Note: This incremental update is actually very important as along with saving/applying new default settings to new BIOS fields after each update, it will increment your BIOS flashback! When you are done, your rollback boot will actually be Version 1022 which importantly includes all of the fixes that you can’t see (to fix now) because you are reverting all the way back to factory (instead of the last incremented BIOS version). Once you have completed all of these steps, Version 1022 will remain as your flashback alternate until some future date when Version 1028 (running) is replaced by the next version when 1028 will then move to occupy the flashback position, and so on with each new version.

  1. Once you have completed incremental BIOS updates and are on Version 1028, boot into Windows, download and install all Asus Drivers (especially the Chipset driver firmware to v7.01.08.129), reboot as necessary until all driver installations are complete, perform all Windows updates and reboot until it doesn’t have anything left.

  2. Once that is done (and only once that is done) and Windows is recognizing everything correctly and using the latest igpu and chipset drivers, power down.

  3. Install the new video card; however most importantly, leave the HDMI cable plugged into the igpu!

  4. Boot into Version 1028 BIOS. Alter your graphics adapter boot settings from “IGP” to PCIe or “PEG”. Then alter your PCIe slot definitions as necessary for that newly installed GPU. Finally, move over to “boot order” settings and make sure that you can see the M.2 Drive containing the GRUB Bootloader and most importantly, that it appears in the correct boot order on the list; because if the slot properties of that drive changed from using CPU lanes to using Chipset lanes, it may no longer appear at all, or may be listed at the bottom of the boot order! Once that is fixed, Save your BIOS settings and Shut down.
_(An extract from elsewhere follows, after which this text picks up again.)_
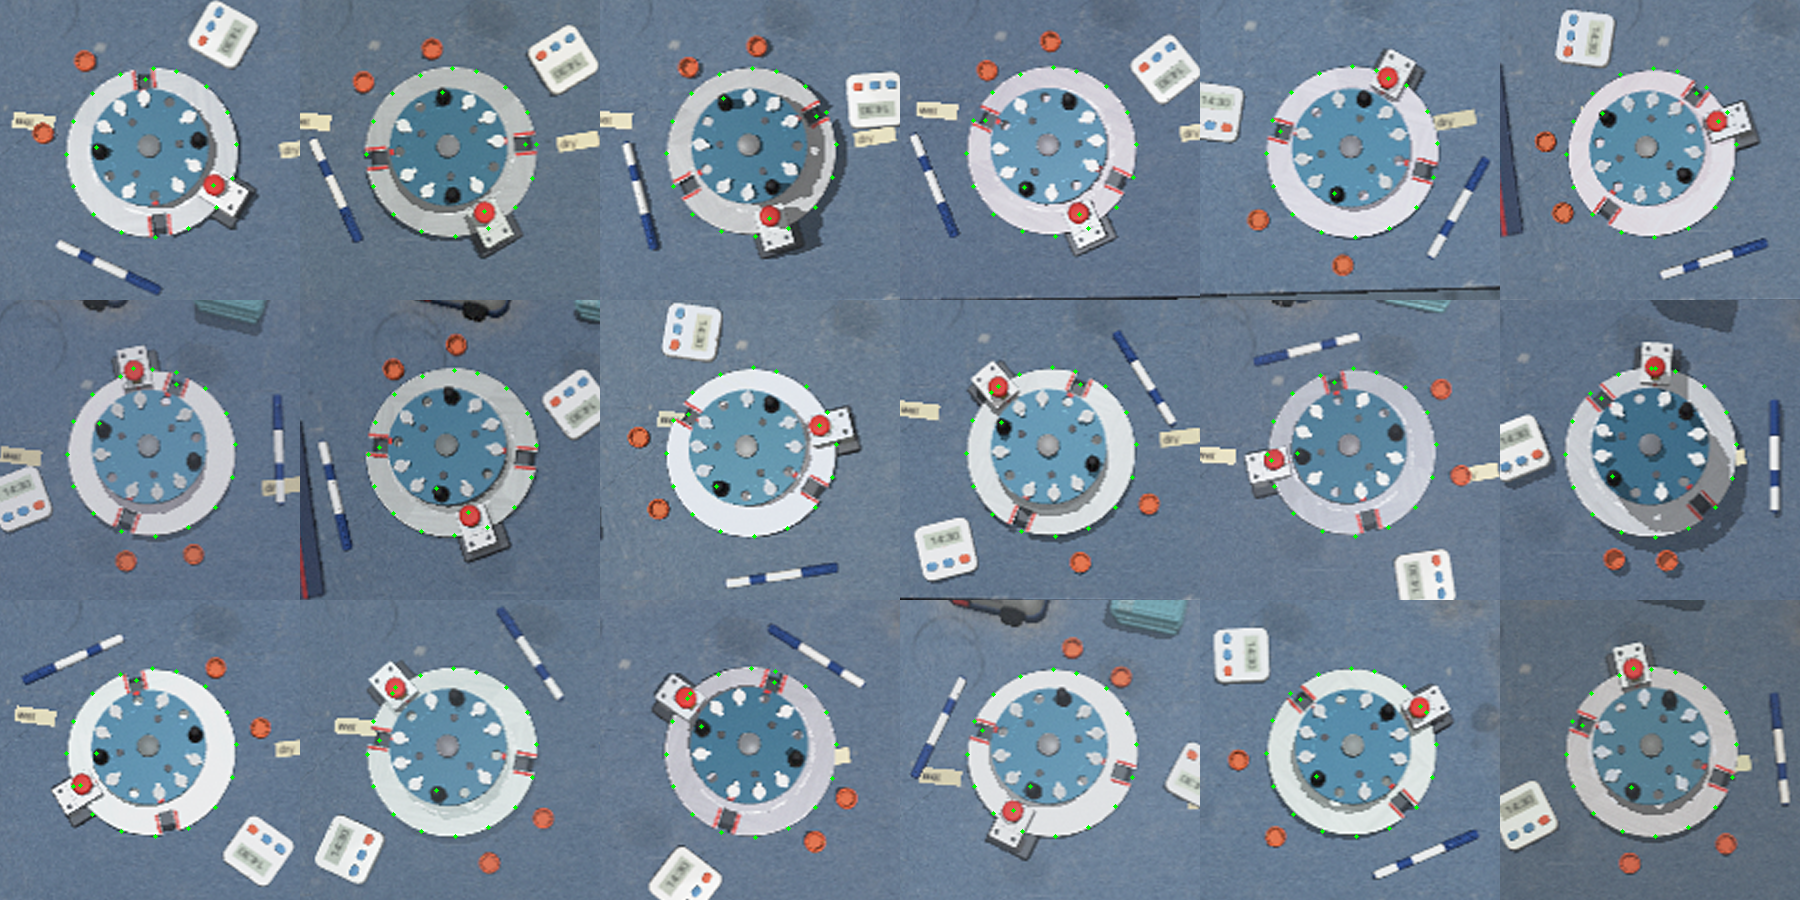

Note: When installing any 16-lane PCIe card, that act will alter how certain M.2 slot lanes are configured and the devices plugged into them and thus any PCIe slot changes may impact slot assignment in terms of the lanes being CPU direct versus lanes through the Chipset) Note: Slots impacted are noted in your Motherboard Manual!

  1. Once powered down, move the HDMI cable from igpu to gpu and everything should now boot normally and be working properly; but note you will likely need to download, install and configure the latest drivers for that video card (and your igpu configuration) once you get back into Windows.

Remember… installing more PCIe hardware becomes a “lanes available” issue. You have 24 total PCIe CPU lanes to work with. If you slide in a 16-lane video card, with one M.2 is using 4-lanes and another is using 4-lanes… guess what? You are out of PCIe lanes!

If you try to use that 16-Lane card plus another 8-Lane video card, neither of your M.2 slots are going to operate how you might expect, as those CPU PCIe lanes are now all Chipset lanes and depending on how many lanes each M.2 device needs (or can assign at all, be that 1,2,4 lanes), may not even be recognized. If you want to run multiple video cards or slide in more PCIe lane consuming hardware, you probably want to consider an architecture actually designed to support more PCIe lanes (think Threadripper, Epyc or Xeon).

Hope this helps!
Note: Edited for grammar and presentation; guts are the same.